By Dawn Gentry
When I was 12 years old, we often visited my grandparents’ home. But at least once my dad’s parents came to our home for an overnight stay. I needed to get something from my room while Grandpa was there, and the moment is frozen in my memory.
“Thanks for sharing your room with us,” he said. I paused and turned, one hand resting on the same antique dresser that is now in my home. “You know Grandma and I love you.” I wasn’t sure if it was a question or a statement, but I nodded and he gave me a hug. It is the first time in my young life anyone said the words “I love you” to me. So the image is stark and fresh, like a bracing wind as you step outside in winter.
How Would He Respond?
Fast forward 22 years. My dad’s parents had both died in the previous year.

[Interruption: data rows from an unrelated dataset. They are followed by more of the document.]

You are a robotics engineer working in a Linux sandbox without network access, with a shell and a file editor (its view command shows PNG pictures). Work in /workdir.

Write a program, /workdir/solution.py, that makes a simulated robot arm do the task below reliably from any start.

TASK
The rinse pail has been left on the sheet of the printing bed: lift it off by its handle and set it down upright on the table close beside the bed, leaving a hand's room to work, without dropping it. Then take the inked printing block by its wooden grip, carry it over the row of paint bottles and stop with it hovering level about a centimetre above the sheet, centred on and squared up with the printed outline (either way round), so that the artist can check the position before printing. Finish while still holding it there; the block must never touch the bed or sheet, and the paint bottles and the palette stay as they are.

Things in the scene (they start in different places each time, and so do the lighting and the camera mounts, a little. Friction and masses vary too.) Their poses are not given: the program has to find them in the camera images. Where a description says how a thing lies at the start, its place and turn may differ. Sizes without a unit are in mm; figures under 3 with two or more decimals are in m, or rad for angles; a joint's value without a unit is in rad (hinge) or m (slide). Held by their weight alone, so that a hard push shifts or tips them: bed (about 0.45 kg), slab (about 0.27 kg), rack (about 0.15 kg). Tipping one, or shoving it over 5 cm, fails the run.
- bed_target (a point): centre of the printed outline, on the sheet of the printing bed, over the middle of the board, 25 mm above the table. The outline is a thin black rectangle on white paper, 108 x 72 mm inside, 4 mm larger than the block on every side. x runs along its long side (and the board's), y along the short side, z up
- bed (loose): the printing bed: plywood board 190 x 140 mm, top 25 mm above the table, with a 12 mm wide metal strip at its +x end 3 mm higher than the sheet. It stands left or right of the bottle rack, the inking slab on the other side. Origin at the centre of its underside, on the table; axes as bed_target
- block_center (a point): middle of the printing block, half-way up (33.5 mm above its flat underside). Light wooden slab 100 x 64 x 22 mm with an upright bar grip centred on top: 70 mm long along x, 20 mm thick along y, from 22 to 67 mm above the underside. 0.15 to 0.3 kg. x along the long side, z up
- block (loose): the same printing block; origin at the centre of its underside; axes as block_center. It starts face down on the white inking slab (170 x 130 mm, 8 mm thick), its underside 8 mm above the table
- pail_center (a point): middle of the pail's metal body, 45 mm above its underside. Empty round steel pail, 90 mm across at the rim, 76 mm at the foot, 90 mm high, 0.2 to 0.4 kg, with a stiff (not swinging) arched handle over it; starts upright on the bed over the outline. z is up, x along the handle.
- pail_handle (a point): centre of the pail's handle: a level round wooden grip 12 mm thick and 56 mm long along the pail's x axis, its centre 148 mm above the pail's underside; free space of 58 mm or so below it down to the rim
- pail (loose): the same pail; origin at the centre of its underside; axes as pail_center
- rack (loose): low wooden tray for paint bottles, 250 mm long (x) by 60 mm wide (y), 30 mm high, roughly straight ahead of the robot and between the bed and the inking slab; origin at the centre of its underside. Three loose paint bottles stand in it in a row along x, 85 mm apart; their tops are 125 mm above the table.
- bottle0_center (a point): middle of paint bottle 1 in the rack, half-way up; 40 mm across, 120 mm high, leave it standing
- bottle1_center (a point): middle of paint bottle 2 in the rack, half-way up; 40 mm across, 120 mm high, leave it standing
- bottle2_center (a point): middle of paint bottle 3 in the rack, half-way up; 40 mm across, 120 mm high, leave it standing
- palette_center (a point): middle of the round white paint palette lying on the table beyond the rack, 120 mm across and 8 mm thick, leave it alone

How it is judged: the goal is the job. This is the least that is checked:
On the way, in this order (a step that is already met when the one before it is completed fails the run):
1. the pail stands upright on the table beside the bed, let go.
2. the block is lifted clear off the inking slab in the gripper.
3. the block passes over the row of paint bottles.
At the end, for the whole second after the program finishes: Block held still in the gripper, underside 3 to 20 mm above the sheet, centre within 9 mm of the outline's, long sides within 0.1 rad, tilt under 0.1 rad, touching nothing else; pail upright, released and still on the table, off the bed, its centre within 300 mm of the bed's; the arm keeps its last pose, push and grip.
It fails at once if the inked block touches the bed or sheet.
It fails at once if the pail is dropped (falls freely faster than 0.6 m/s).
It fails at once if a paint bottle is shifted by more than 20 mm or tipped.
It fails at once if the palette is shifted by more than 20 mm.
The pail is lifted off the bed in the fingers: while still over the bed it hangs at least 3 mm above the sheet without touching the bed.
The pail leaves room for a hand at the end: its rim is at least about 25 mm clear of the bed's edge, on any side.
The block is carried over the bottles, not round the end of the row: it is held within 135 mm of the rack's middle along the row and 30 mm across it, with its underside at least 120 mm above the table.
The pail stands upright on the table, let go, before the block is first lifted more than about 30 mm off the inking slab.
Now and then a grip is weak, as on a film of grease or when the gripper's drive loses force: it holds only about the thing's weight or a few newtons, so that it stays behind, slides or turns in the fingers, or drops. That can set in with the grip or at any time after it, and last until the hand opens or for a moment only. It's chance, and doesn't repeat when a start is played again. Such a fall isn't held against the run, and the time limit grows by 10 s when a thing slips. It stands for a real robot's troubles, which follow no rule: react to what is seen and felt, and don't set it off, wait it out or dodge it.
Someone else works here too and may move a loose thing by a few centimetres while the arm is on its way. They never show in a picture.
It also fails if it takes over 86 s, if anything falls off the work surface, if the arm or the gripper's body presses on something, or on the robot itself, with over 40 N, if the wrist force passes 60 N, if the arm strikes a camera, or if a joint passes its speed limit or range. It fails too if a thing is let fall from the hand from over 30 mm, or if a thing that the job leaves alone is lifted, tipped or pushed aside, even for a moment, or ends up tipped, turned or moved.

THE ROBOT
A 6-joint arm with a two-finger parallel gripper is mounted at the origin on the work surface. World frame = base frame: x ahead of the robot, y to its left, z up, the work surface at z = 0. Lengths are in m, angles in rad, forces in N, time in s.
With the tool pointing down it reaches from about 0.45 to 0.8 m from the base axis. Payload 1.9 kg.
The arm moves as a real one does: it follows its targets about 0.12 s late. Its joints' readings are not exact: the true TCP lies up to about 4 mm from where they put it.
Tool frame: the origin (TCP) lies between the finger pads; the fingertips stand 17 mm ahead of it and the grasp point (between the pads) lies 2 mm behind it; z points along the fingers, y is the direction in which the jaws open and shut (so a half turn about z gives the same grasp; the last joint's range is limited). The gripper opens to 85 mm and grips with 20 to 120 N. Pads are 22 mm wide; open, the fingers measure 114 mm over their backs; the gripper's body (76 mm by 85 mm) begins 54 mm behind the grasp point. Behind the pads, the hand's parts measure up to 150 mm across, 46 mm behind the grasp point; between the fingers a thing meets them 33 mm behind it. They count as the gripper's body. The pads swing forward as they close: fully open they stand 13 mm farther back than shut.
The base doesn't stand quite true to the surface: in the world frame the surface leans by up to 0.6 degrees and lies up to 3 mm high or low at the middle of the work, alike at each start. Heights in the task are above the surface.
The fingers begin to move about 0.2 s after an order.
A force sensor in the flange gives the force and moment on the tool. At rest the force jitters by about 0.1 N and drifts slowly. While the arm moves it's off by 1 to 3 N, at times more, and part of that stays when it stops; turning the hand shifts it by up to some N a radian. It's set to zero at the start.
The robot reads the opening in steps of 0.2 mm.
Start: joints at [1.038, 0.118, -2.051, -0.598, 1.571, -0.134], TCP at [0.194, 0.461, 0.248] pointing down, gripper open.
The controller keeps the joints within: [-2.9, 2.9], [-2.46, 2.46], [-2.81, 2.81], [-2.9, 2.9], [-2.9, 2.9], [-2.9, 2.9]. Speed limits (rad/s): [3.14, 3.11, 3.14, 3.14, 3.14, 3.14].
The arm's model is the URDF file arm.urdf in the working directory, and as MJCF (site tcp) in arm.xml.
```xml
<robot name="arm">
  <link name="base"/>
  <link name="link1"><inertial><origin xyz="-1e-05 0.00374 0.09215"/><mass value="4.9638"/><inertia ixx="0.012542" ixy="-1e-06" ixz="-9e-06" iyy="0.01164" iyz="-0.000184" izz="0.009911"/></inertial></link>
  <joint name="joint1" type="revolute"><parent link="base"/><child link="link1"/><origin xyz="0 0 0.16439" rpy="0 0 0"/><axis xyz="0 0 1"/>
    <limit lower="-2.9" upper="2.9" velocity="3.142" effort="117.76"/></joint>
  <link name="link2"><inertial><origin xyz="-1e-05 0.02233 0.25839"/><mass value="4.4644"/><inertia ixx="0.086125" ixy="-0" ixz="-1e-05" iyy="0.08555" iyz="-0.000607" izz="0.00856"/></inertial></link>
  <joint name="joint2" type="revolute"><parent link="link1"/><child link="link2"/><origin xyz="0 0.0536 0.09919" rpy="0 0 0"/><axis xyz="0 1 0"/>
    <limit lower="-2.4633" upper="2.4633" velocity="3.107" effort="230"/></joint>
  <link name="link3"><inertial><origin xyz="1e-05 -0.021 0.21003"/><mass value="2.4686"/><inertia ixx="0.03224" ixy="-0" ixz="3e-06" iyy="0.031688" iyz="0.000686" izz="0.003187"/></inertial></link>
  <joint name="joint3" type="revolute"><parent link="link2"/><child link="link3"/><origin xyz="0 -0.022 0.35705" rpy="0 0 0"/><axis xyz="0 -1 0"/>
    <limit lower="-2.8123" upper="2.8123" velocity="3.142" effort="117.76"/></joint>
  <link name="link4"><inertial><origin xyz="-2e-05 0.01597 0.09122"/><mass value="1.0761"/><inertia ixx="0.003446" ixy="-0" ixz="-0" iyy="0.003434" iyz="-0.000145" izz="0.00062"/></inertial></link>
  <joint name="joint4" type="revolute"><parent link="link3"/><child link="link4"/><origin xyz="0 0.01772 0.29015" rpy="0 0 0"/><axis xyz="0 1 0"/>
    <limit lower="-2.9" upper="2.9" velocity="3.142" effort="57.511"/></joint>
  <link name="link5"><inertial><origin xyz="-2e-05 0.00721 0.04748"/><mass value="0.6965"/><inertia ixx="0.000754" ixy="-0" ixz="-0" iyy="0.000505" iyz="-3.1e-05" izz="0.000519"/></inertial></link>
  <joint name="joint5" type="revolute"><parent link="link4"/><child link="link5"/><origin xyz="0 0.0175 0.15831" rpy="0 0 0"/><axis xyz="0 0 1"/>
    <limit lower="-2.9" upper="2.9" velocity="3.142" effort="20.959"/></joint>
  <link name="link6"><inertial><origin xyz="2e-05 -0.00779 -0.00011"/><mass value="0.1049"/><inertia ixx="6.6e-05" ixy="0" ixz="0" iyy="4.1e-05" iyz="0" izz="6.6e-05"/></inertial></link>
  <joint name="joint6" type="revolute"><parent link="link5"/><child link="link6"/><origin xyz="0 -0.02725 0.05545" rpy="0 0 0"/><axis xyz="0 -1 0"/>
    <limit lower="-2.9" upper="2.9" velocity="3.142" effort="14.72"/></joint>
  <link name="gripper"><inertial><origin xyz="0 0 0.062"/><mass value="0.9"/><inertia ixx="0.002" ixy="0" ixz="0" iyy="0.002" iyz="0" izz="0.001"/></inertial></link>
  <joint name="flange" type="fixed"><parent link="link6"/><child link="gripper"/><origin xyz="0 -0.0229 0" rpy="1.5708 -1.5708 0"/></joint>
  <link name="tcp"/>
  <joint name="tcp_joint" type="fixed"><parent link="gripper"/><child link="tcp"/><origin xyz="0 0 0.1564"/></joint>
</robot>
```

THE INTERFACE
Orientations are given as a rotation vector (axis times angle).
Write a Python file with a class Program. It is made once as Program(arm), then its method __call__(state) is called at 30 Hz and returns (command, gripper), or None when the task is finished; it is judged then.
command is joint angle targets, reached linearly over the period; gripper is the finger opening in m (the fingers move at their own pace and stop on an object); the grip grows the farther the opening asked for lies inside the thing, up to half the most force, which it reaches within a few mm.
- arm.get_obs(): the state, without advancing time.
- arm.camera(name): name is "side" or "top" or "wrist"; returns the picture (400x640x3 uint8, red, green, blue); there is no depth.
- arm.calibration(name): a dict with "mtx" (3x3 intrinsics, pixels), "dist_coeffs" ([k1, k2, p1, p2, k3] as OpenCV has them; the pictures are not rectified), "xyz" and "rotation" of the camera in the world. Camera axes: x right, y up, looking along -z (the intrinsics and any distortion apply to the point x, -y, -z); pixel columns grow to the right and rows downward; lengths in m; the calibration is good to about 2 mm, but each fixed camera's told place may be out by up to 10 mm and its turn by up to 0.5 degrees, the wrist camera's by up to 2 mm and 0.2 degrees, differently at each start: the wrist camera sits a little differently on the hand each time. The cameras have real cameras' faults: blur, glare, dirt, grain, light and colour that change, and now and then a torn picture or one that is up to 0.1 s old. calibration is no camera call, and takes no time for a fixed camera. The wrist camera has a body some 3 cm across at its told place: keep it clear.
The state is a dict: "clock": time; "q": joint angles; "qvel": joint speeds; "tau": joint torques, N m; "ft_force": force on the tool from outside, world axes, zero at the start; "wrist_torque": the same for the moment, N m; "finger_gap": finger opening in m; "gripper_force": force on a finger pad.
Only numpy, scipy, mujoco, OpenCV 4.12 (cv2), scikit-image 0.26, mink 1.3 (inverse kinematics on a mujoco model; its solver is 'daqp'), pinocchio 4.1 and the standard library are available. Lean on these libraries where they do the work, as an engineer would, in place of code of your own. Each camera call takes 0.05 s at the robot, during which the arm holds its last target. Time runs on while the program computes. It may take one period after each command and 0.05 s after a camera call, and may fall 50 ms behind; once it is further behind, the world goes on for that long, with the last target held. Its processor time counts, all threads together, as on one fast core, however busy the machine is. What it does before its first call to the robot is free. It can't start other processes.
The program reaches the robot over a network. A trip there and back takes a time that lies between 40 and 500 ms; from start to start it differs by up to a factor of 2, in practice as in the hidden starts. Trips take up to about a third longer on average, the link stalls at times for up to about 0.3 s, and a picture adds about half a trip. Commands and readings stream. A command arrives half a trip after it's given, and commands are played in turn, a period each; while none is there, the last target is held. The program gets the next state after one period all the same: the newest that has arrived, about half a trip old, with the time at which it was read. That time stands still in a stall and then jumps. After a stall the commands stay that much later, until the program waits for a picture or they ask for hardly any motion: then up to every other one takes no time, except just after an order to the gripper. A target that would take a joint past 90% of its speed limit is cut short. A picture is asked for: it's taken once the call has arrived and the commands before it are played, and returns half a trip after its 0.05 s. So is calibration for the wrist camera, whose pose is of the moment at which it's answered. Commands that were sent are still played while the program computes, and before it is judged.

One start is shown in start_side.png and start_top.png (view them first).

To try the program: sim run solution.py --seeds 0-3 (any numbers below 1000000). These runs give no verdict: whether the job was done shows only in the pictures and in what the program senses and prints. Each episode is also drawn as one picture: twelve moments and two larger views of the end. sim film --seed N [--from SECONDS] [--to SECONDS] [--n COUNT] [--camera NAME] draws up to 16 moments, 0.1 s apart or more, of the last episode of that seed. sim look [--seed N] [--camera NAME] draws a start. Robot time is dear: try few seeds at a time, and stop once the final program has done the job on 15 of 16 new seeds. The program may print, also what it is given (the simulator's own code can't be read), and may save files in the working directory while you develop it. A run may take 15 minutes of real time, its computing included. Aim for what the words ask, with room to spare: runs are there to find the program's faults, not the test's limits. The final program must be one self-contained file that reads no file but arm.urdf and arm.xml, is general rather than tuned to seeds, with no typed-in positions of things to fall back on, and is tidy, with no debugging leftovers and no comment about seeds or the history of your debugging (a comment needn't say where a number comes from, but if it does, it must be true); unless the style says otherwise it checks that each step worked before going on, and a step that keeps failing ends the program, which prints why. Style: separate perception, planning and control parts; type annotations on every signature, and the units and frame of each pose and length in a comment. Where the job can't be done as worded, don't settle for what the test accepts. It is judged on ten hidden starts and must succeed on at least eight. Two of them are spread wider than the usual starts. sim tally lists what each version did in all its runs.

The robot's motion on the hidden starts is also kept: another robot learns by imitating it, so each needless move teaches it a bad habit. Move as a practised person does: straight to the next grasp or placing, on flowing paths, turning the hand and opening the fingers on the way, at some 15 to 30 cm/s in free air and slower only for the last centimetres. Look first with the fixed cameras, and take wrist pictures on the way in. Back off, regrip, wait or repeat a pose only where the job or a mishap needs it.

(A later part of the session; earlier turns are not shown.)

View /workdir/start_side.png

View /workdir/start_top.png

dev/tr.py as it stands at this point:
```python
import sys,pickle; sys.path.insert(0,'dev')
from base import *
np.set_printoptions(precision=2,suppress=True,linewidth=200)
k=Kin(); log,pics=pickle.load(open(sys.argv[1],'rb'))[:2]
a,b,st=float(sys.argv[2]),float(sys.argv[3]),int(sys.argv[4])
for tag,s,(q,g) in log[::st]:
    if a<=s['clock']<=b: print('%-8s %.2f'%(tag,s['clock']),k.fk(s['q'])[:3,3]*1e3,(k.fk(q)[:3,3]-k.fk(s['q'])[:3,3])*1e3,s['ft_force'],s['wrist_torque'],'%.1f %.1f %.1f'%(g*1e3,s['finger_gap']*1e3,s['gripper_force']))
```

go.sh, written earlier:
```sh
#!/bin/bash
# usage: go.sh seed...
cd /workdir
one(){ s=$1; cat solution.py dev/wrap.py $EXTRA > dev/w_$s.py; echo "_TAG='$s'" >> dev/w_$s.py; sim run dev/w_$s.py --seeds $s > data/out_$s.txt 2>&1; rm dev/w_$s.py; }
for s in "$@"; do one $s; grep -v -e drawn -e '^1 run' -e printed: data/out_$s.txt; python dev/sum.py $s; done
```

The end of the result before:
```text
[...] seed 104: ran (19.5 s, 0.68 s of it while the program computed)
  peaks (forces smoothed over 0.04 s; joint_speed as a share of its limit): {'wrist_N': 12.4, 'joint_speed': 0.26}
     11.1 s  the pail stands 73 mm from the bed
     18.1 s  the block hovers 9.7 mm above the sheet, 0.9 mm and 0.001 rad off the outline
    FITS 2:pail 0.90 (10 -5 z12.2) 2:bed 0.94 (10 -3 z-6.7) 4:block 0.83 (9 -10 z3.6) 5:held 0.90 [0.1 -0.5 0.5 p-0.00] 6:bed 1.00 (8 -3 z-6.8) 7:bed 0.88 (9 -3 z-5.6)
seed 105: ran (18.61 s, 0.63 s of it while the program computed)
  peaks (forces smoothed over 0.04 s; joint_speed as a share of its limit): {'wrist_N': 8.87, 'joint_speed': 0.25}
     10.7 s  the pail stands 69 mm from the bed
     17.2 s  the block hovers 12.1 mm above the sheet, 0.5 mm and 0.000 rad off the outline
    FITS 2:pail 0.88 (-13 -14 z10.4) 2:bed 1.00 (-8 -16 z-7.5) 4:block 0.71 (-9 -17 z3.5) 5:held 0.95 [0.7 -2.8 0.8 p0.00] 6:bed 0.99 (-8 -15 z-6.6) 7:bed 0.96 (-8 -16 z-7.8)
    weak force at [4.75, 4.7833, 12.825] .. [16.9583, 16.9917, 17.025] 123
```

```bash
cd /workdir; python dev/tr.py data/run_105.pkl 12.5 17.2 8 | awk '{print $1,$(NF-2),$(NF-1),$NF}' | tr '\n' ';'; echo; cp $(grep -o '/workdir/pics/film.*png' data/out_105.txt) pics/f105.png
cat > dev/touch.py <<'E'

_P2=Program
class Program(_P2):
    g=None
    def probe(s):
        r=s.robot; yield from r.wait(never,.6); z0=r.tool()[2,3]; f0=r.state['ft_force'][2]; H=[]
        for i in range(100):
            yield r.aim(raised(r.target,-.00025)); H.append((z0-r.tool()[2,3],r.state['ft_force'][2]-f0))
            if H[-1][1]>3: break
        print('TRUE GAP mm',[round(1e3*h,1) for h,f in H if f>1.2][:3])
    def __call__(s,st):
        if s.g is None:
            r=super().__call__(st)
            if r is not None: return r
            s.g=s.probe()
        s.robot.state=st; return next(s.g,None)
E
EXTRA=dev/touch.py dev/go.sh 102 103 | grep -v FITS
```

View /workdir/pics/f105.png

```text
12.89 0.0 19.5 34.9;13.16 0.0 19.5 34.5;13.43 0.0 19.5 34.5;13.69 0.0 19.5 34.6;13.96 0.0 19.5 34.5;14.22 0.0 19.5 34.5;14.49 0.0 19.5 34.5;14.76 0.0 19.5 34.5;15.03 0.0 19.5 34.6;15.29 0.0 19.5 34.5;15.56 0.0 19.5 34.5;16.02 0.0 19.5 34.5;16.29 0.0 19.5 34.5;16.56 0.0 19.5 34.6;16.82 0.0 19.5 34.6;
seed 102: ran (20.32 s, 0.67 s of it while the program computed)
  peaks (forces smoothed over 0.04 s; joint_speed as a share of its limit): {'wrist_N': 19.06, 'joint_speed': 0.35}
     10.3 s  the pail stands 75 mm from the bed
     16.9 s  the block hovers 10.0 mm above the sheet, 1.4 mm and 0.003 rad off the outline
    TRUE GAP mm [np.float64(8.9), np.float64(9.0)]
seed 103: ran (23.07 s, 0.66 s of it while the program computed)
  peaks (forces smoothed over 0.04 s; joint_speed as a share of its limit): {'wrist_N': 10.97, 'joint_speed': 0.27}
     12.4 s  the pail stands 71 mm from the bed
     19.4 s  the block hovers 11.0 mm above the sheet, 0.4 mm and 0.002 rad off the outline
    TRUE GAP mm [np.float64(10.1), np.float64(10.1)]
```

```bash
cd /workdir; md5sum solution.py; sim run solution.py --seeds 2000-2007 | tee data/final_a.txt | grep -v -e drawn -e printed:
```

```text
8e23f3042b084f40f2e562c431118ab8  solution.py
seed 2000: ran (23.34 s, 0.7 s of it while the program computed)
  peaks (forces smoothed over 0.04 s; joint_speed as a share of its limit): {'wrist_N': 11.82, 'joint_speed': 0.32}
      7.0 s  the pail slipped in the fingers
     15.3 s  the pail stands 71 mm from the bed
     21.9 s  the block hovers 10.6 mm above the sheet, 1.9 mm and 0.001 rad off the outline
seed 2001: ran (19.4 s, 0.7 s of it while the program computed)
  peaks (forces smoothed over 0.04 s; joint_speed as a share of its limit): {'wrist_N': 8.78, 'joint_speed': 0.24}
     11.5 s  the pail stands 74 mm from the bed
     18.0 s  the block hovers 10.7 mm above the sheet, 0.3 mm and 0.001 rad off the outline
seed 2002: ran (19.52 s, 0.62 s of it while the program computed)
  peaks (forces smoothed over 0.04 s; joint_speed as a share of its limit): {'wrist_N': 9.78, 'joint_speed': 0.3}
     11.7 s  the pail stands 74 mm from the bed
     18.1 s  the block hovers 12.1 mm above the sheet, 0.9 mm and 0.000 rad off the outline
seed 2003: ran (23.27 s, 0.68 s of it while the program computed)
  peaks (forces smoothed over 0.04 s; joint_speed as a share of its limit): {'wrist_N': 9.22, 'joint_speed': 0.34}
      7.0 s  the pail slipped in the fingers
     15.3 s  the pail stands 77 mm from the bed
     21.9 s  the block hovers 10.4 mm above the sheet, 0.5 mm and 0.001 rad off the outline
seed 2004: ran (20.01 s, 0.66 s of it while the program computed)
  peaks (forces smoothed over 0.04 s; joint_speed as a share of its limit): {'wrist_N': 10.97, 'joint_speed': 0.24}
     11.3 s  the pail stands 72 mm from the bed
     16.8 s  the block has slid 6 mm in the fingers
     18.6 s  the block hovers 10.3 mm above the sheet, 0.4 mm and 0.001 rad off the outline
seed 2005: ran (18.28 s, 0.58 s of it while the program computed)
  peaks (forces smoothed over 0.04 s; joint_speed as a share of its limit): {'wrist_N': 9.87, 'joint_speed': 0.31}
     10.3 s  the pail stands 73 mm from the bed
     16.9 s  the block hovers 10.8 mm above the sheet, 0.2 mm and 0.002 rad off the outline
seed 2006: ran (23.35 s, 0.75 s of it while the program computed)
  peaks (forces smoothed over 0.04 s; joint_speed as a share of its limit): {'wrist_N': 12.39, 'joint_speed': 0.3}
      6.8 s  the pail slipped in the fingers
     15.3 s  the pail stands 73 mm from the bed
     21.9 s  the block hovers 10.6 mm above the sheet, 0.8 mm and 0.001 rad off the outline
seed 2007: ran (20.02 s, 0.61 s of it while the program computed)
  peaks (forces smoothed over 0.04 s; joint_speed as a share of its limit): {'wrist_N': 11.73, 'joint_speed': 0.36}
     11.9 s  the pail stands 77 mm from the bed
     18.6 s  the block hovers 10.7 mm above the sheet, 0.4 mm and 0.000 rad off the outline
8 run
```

Now we are the guests, staying overnight in my parents’ home. My son is 9, my daughter is 4 years old. While there, we take a road trip to northern Indiana. Dad’s Buick is wide and seats six; my husband, son, and I take the back seat. I am directly behind my dad, who was driving. My daughter sits between her grandparents in the front.
The trip is probably an hour long and filled with Mom chatting about family history, church gossip, or her latest recipe. At some point the conversation wanes and it is quiet in the car . . . probably not long, maybe a couple of minutes. In the silence, and as if in slow motion, I watch my daughter turn to my dad and smile. “I love you, Grandpa,” she says.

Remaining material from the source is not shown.